UK Deputy Prime Minister Could Lose Seat, New Poll Reveals

Nick Clegg
Nick Clegg during the party's spring conference in Liverpool, northern England, in March. REUTERS/Phil Noble

The British deputy prime minister Nick Clegg is in danger of losing his Liberal Democrat seat in Sheffield Hallam in the forthcoming general election in May, according to new poll results.

The polls, commissioned by Lord Ashcroft, show Clegg trailing Labour by two points. The polling was carried out in March and shows Labour with 36% of the vote and the Lib Dems with 34%.

If Clegg was to lose his seat, it could potentially leave the Liberal Democrats without a leader in any post-election coalition negotiations, if no party is able to win a majority.

But Clegg has told reporters he is confident he can win the seat. "Of the 16 local elections we've had since 2010, we've won 14 since 2010, so I'm confident, not complacent, but confident we're going to win," he said.

Polling was also carried out in eight marginal constituencies in total which are thought to be crucial battlegrounds for the Lib Dems. Seven are currently held by the Lib Dems, of which they are expected to hold on to four, and one is held by the Conservatives. Five of the seven Lib Dem seats are contested by the Conservatives, with two being challenged by Labour.

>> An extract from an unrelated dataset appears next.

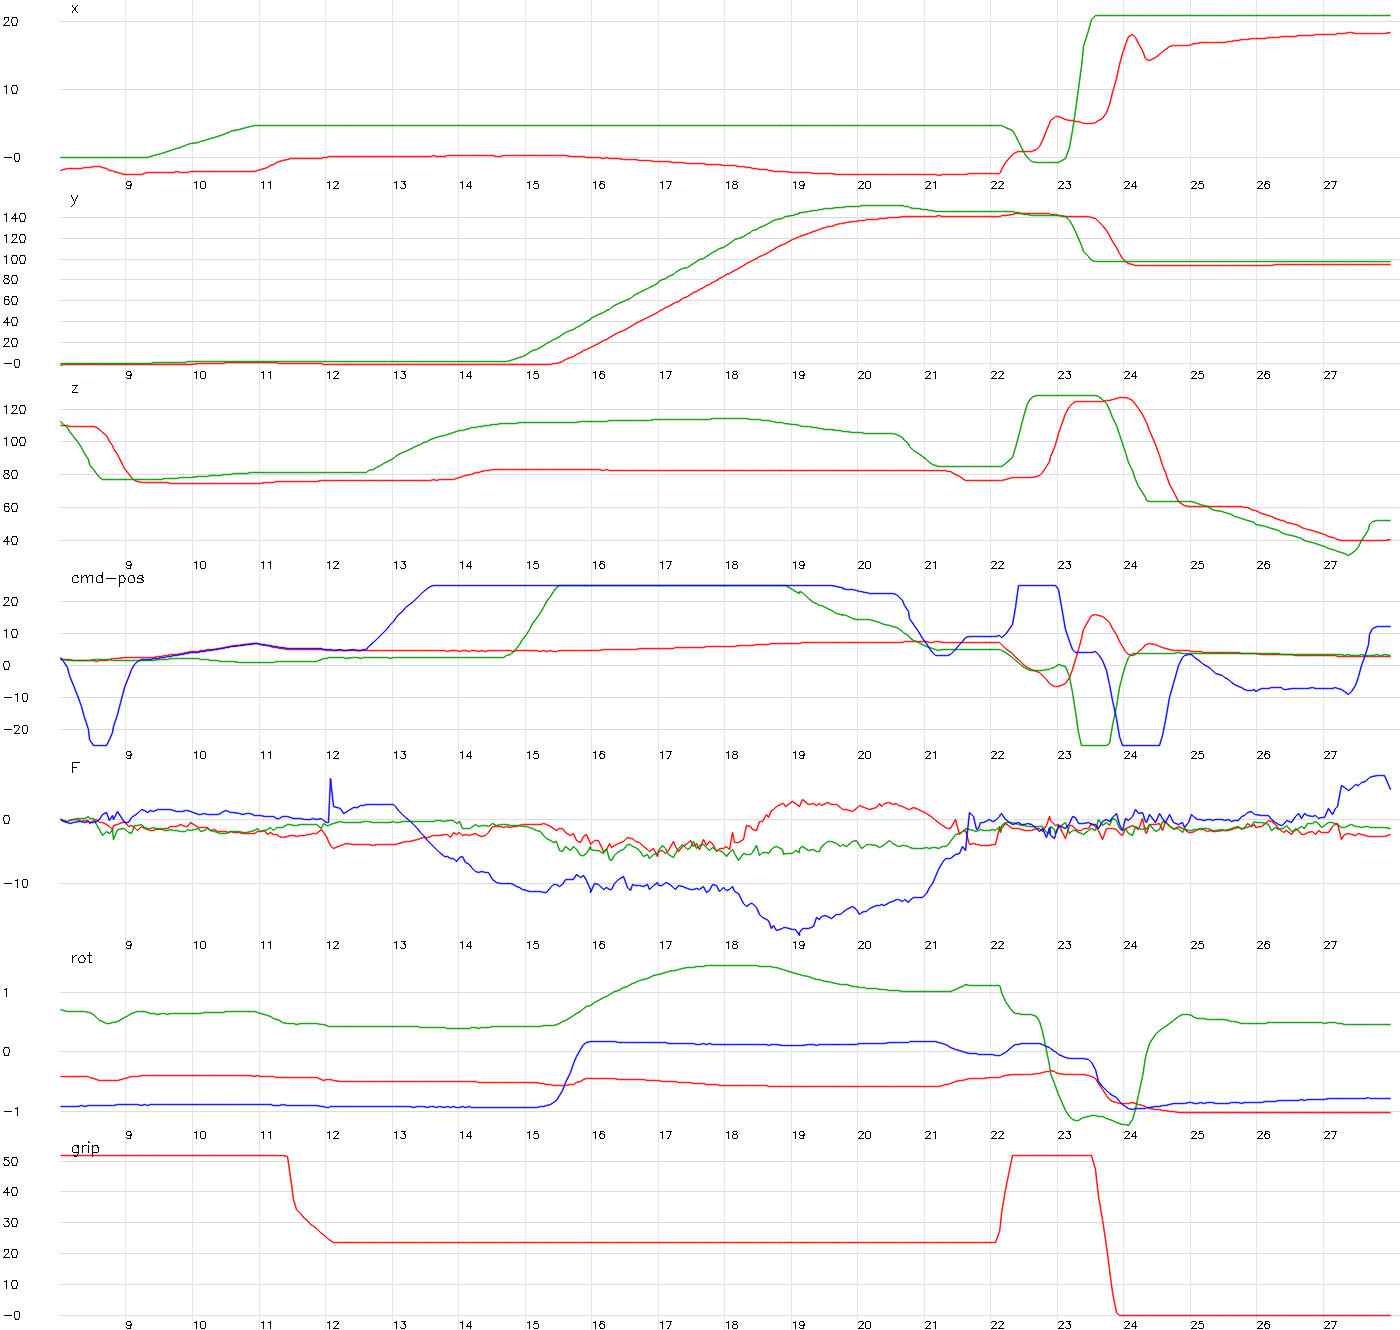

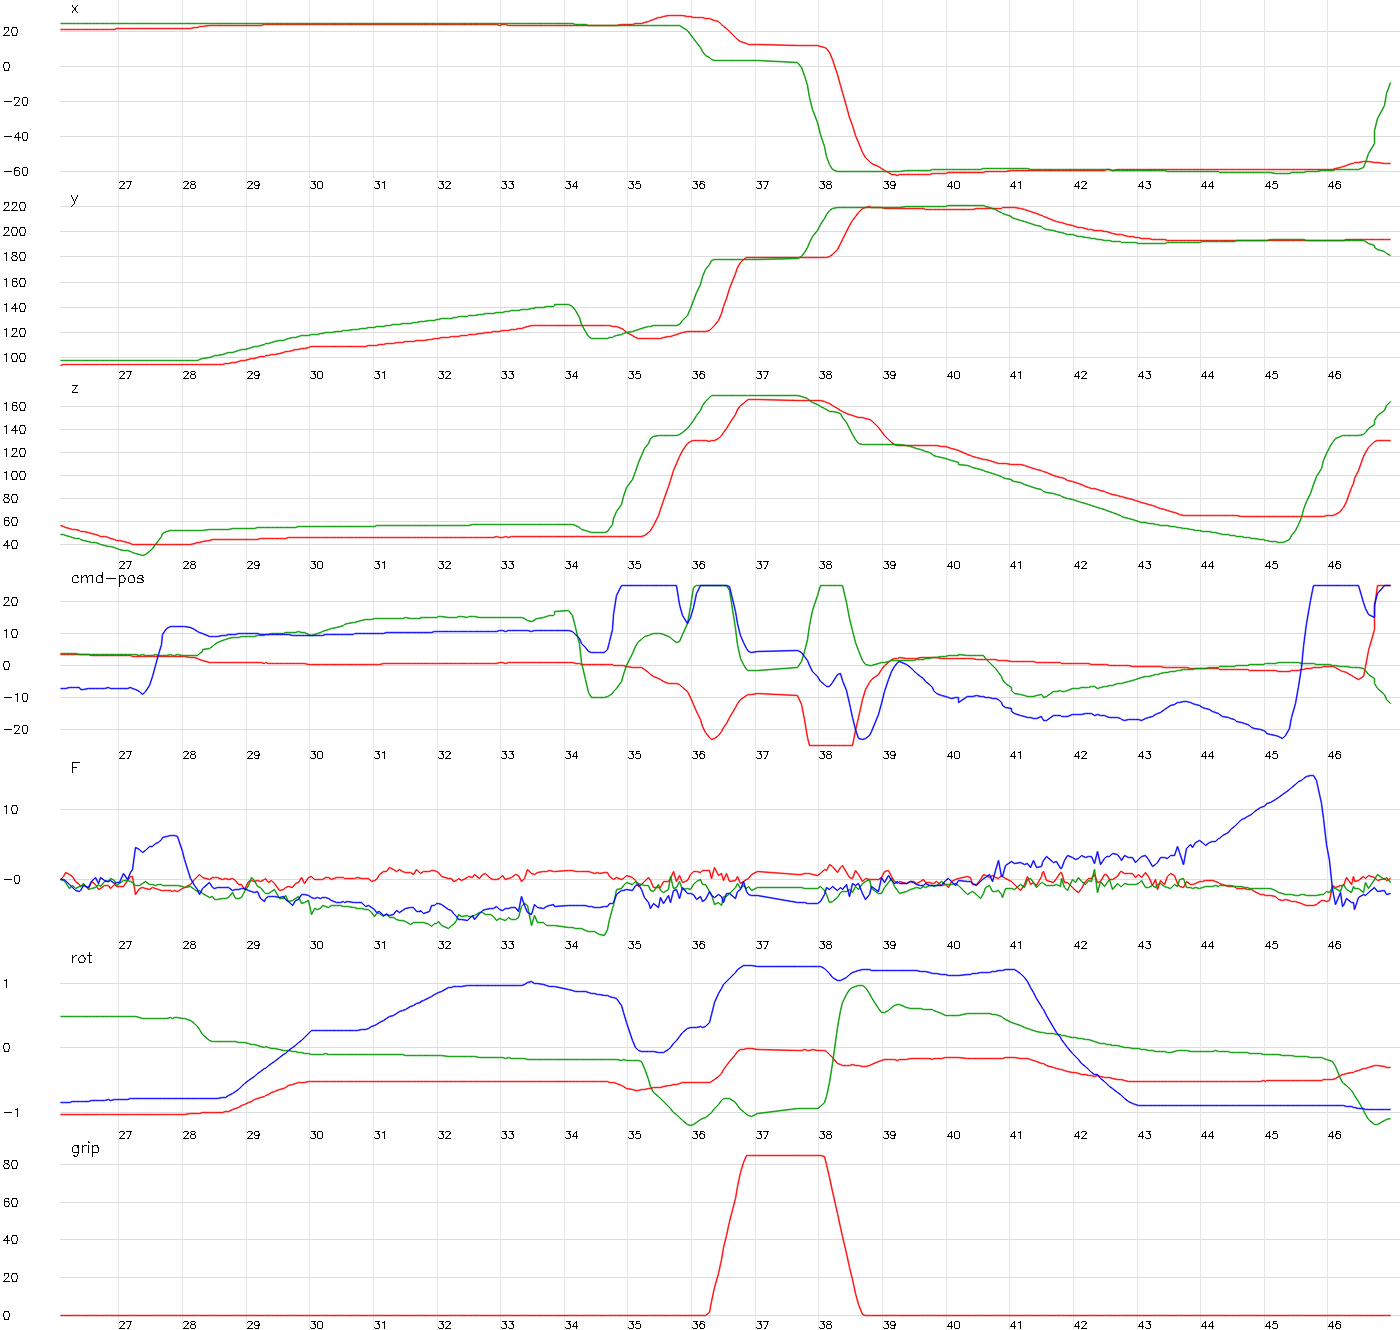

Clegg originally won Sheffield Hallam in 2010 with more than 50% of the vote and a 15,000 majority. Yet his rival, the Labour candidate Oliver Coppard, has gained popularity by exploiting Clegg's broken promise not to increase student tuition fees and his failure to save a local steelworks.

Coppard suggested today's polling was down to Clegg's absence in his constituency. "He's never here," Coppard told the Independent. "He's certainly not been here yet in this election campaign and it's been three days now."

The Lib Dems are the biggest party willing to do a deal with the Conservatives in the event of a hung parliament. On Monday, Clegg refused to rule out backing David Cameron's promise of a 2017 referendum, but in exchange for this support, it has been reported that the Lib Dems would demand that all EU nationals living in the UK would be allowed to vote in the ballot, as well as getting a say in the wording of the referendum question. Foreign citizens are allowed a vote in UK local and European elections but not general elections.

The Lib Dems have traditionally been seen as being pro-Europe. Last year, Clegg claimed that his party was the only "party of in", out of the major UK political parties. In February, YouGov data found support for remaining in the European Union at an all-time high at 45%, up from 42% in January.